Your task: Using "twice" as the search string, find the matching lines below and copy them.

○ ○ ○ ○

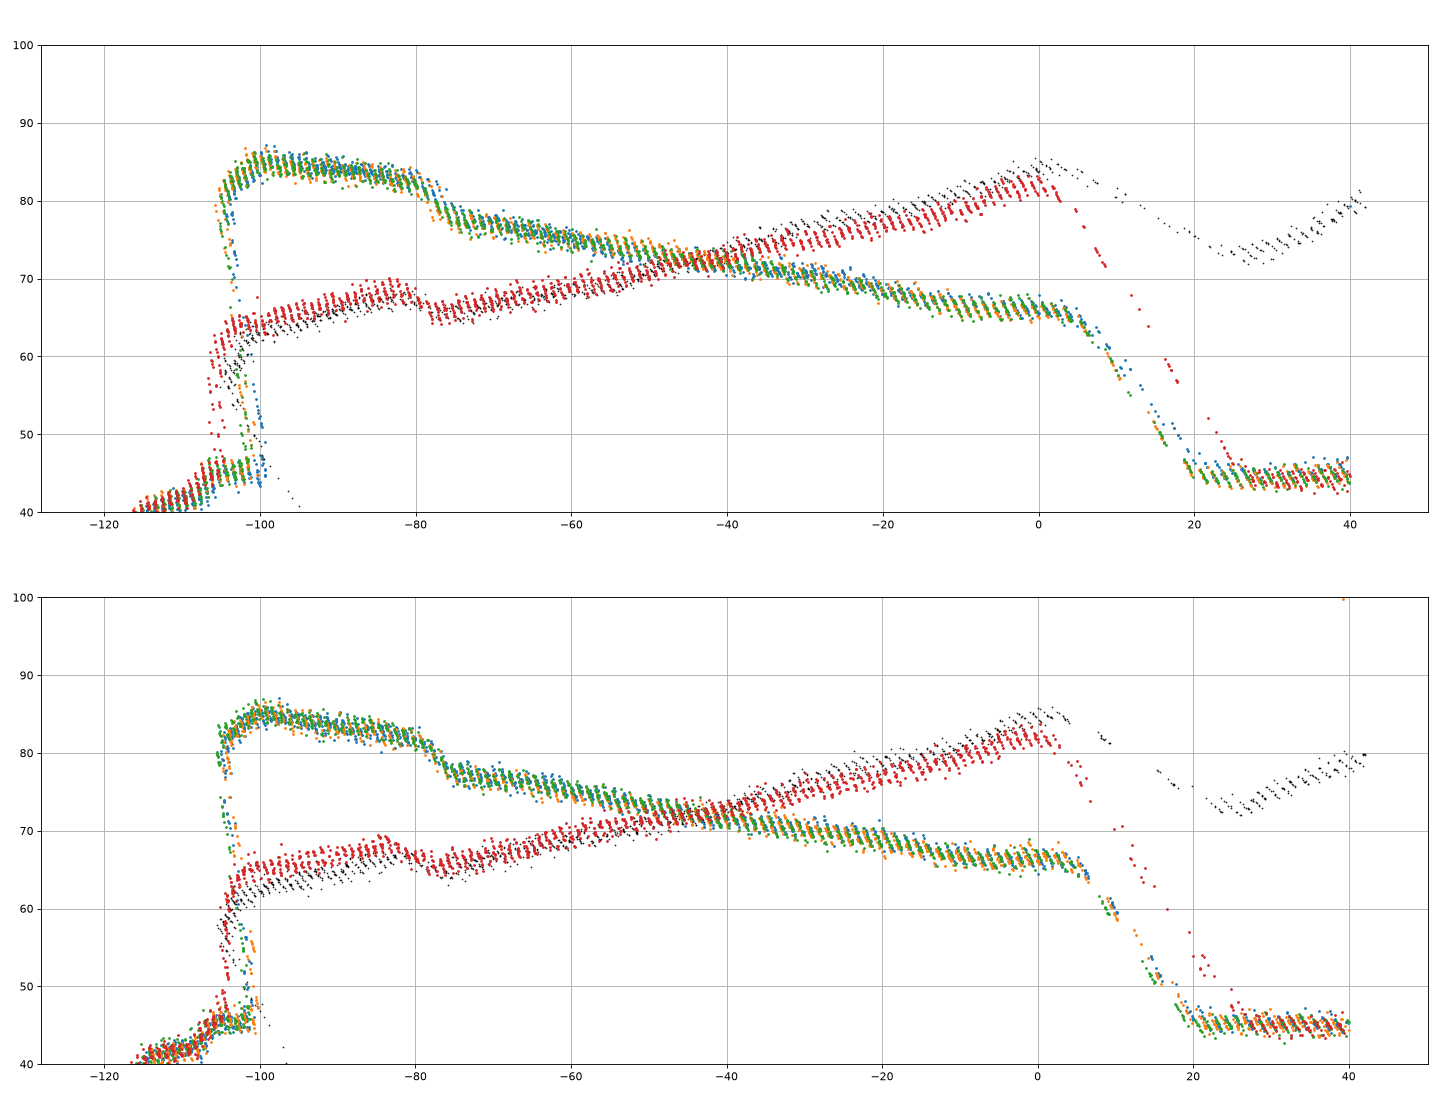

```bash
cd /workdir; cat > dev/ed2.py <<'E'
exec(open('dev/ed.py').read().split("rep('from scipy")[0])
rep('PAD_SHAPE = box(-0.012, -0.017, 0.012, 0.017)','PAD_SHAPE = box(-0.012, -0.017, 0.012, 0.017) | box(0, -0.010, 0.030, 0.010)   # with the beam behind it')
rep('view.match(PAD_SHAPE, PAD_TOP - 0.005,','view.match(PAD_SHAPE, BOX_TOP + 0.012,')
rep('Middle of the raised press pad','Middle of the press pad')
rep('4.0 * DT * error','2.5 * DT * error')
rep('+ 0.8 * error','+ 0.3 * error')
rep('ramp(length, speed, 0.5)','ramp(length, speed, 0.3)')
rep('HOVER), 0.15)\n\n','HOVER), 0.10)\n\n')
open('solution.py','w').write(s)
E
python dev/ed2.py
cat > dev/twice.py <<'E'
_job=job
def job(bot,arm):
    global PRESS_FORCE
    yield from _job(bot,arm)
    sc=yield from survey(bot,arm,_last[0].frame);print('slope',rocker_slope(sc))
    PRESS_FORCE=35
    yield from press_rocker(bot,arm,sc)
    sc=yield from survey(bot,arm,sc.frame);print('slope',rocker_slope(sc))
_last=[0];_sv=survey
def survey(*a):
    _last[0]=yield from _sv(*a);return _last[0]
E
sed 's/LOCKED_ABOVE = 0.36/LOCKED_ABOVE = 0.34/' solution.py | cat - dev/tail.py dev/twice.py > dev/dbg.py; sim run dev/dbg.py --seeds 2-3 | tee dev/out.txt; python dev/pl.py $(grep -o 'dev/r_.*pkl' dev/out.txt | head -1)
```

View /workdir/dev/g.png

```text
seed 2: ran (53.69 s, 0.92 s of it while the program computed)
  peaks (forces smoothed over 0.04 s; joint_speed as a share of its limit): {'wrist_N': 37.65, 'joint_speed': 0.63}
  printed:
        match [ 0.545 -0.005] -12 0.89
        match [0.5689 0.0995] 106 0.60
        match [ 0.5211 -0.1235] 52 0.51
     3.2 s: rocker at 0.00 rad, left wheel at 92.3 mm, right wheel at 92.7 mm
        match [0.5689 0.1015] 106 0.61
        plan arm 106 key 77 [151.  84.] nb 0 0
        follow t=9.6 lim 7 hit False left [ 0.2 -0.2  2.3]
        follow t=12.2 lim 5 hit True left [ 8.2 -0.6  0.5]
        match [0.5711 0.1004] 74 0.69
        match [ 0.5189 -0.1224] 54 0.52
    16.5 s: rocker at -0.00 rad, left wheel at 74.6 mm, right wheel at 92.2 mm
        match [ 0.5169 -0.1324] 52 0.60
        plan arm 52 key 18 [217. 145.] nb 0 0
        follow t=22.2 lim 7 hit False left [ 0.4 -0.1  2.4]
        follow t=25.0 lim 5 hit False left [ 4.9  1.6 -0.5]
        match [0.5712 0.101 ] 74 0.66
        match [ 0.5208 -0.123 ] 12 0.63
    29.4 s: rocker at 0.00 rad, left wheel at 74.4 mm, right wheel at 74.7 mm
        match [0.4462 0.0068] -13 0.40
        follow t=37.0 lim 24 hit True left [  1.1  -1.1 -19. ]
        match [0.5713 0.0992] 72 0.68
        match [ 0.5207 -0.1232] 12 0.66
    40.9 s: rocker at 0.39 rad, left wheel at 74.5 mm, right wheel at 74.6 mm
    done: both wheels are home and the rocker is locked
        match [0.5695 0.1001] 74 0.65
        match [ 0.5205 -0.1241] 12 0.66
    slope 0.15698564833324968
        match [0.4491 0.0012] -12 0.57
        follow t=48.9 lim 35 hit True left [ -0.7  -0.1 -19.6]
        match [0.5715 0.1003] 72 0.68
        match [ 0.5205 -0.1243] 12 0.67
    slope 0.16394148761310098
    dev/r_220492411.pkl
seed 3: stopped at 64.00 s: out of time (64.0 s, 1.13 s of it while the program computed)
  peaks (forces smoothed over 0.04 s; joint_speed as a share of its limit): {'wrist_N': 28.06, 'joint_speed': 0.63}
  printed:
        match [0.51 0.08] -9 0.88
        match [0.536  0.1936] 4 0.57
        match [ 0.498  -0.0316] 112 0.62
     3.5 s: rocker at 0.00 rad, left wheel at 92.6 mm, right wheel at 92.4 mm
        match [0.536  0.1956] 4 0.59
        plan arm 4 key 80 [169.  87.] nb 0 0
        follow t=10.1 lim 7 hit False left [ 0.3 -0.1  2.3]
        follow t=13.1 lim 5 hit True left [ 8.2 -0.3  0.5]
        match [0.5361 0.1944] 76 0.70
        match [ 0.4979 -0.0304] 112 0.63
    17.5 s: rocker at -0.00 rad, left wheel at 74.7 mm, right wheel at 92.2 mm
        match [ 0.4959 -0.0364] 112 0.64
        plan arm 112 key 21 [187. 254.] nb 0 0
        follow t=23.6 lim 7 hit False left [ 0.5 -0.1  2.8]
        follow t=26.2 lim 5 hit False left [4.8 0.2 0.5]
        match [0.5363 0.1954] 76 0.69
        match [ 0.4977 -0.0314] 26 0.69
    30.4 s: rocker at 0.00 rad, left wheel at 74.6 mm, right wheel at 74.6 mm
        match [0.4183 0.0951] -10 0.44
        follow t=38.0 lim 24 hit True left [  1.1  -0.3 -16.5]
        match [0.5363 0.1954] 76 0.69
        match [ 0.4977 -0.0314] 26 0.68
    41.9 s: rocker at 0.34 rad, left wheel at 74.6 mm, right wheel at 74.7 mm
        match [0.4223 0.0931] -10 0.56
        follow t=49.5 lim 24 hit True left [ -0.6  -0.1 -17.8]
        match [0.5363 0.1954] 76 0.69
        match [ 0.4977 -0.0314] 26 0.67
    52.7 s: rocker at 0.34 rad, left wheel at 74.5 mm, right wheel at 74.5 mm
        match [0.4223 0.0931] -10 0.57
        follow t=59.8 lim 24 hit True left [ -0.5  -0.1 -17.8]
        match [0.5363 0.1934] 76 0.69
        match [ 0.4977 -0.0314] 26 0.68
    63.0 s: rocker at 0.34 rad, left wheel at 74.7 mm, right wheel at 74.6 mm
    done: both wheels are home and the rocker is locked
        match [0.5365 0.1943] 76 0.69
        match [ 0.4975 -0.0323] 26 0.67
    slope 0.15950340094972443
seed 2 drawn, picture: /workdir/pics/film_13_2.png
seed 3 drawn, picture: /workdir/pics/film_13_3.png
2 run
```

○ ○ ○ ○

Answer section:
cat > dev/twice.py <<'E'
sed 's/LOCKED_ABOVE = 0.36/LOCKED_ABOVE = 0.34/' solution.py | cat - dev/tail.py dev/twice.py > dev/dbg.py; sim run dev/dbg.py --seeds 2-3 | tee dev/out.txt; python dev/pl.py $(grep -o 'dev/r_.*pkl' dev/out.txt | head -1)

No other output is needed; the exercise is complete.